Which means at some point he or one of his people should have done just the tiniest bit of research, made an absolutely minimal effort to discover the facts. But of course this is Fox Noise, where they puke on facts.

Still, Erik says,
All Hannity’s producers needed to do was check a certain document in the 1998 case United States of America v. Cliven Bundy. Here’s how it abridges Bundy’s stance in the case:
Bundy appears to argue in his Motion to Dismiss…that the Complaint…should be dismissed because this Court lacks jurisdiction since Article IV of the Constitution cannot be imposed upon him. Bundy claims that he is a citizen of Nevada and not a citizen of a territory of the United States, and he also quotes religious texts.

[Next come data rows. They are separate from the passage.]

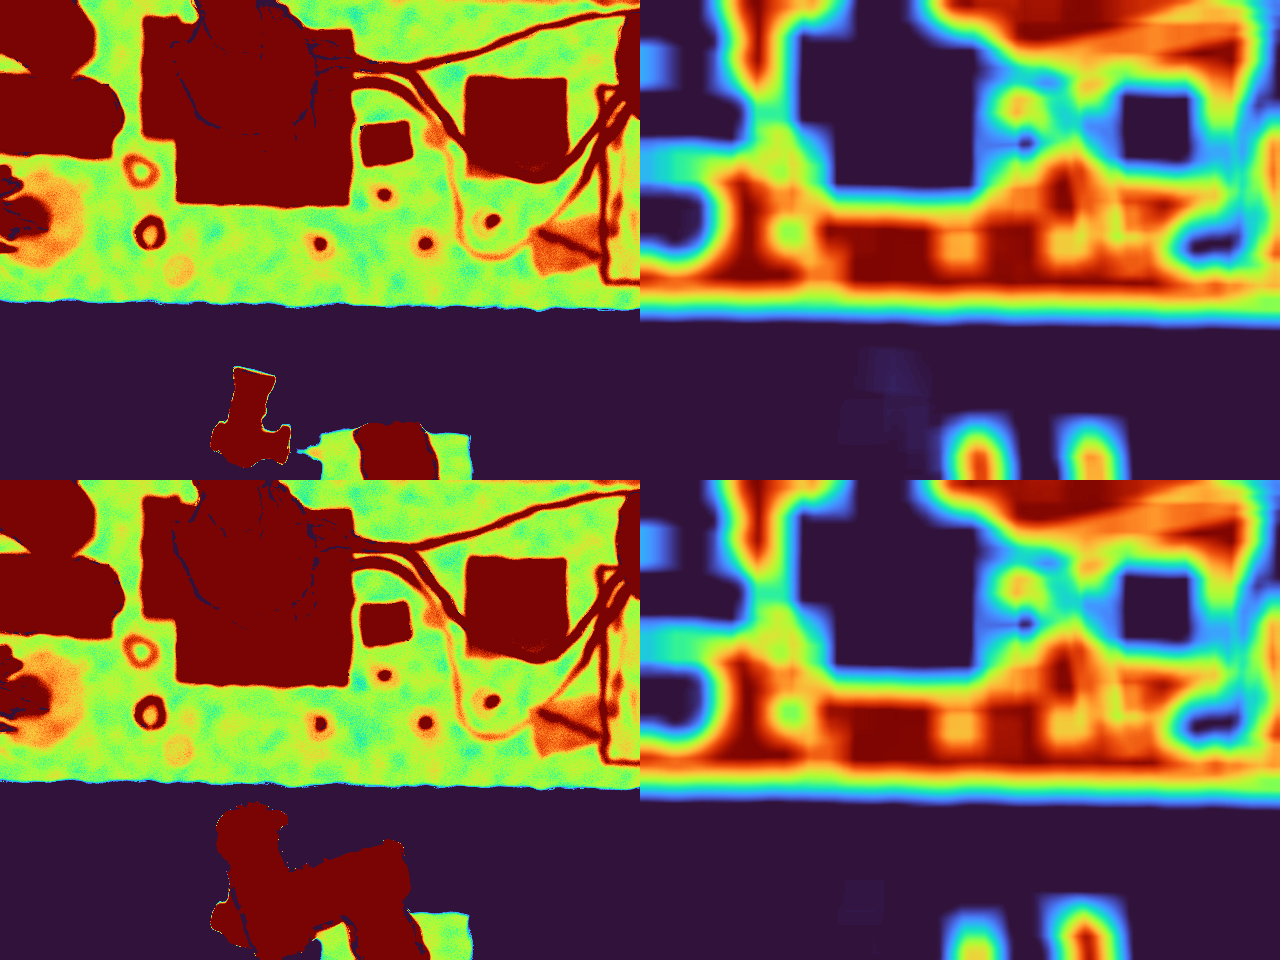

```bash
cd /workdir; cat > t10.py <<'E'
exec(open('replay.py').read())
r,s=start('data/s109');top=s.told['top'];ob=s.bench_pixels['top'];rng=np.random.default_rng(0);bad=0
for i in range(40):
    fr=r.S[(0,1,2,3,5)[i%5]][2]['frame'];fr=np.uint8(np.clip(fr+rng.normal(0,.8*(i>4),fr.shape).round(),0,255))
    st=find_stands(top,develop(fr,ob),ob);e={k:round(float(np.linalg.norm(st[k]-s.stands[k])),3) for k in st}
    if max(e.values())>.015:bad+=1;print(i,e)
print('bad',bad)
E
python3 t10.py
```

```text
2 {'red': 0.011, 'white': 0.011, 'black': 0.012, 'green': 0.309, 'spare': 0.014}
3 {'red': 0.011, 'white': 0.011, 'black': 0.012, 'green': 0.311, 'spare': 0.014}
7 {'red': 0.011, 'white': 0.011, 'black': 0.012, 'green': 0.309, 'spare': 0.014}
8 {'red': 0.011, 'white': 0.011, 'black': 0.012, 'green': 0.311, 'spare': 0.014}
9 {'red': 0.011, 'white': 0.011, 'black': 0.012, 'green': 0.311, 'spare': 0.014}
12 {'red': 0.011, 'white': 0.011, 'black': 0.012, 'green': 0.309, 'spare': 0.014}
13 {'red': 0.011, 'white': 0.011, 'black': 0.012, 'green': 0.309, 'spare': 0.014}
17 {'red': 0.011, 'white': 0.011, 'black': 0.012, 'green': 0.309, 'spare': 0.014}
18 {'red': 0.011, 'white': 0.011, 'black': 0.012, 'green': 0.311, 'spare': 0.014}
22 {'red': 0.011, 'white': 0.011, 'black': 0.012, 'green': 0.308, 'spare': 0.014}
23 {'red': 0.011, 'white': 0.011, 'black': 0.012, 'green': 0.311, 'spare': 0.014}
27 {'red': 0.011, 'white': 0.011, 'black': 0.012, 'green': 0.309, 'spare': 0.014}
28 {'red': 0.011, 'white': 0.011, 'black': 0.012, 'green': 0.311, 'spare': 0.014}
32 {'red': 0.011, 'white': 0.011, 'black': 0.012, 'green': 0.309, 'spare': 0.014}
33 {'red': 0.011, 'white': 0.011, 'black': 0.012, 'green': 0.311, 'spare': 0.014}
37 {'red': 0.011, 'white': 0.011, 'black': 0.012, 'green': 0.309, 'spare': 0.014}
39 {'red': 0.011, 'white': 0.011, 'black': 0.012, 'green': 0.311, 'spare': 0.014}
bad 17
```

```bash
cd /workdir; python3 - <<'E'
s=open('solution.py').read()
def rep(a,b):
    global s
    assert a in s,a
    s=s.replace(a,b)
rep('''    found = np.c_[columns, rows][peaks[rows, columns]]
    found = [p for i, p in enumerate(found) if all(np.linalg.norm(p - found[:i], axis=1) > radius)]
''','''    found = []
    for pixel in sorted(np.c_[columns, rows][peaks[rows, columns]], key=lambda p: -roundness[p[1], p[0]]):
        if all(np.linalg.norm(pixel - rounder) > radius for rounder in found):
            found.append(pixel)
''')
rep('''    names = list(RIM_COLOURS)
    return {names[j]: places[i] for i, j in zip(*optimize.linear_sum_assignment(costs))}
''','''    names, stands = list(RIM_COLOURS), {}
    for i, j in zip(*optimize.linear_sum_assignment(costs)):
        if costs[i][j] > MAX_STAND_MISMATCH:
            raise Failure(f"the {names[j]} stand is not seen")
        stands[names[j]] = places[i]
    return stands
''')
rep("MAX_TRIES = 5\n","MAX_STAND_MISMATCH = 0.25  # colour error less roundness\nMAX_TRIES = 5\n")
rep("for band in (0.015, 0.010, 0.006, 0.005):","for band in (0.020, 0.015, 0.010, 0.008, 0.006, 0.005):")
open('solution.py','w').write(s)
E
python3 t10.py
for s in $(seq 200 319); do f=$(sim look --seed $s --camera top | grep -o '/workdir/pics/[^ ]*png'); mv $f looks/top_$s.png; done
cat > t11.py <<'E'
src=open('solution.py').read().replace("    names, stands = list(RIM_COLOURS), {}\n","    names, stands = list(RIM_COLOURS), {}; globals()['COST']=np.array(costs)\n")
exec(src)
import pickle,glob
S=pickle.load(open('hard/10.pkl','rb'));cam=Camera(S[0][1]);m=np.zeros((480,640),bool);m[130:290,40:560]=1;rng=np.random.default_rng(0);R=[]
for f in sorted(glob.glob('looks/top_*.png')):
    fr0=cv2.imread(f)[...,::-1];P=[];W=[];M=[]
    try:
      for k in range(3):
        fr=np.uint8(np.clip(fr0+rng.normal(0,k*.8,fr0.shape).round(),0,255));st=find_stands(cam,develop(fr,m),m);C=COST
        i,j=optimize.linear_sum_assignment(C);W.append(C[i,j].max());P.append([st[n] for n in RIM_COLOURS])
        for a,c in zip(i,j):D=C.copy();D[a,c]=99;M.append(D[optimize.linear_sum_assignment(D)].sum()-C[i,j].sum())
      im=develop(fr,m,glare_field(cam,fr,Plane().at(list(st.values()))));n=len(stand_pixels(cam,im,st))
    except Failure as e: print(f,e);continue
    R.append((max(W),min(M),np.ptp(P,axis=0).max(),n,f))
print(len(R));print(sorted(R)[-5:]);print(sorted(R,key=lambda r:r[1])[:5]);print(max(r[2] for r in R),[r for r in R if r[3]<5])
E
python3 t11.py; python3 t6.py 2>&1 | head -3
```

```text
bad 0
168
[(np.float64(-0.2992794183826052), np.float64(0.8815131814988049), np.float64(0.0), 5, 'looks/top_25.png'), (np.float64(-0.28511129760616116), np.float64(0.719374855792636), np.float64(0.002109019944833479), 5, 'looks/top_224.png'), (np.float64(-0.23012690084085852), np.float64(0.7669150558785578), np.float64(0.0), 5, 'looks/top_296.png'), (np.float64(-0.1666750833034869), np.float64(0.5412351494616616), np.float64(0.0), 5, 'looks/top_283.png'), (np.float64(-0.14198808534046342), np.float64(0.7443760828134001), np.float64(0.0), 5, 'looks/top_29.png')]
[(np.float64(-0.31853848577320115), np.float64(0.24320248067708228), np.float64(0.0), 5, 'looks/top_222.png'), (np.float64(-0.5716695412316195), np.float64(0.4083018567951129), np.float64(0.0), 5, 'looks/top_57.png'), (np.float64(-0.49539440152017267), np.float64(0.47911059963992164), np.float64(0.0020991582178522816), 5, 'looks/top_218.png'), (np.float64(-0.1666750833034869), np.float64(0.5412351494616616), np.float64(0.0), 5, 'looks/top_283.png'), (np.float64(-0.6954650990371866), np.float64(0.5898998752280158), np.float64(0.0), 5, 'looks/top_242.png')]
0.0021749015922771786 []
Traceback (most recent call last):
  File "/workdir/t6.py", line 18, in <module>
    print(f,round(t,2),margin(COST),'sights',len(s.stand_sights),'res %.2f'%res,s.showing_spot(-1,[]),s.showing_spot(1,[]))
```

If you’re Fox News, that’s all the information you need to reach a simple conclusion: Perhaps this is a local story.
But for Fox News in general and our Sean in particular, "local story" has no more meaning than "federal case." All our Sean has to work from is a psychotically delusional image of the universe imprinted in his nonfucntioning brain by some agent of evil, and the determination to dredge up, cut up, if necessary make up, and then  eassemble any words and images he can scare up that fit his psychotic delusions.

I'm going to guess that once upon a time when Little Sean was asked what he wanted to do if he grew up, he said, "Cowboy."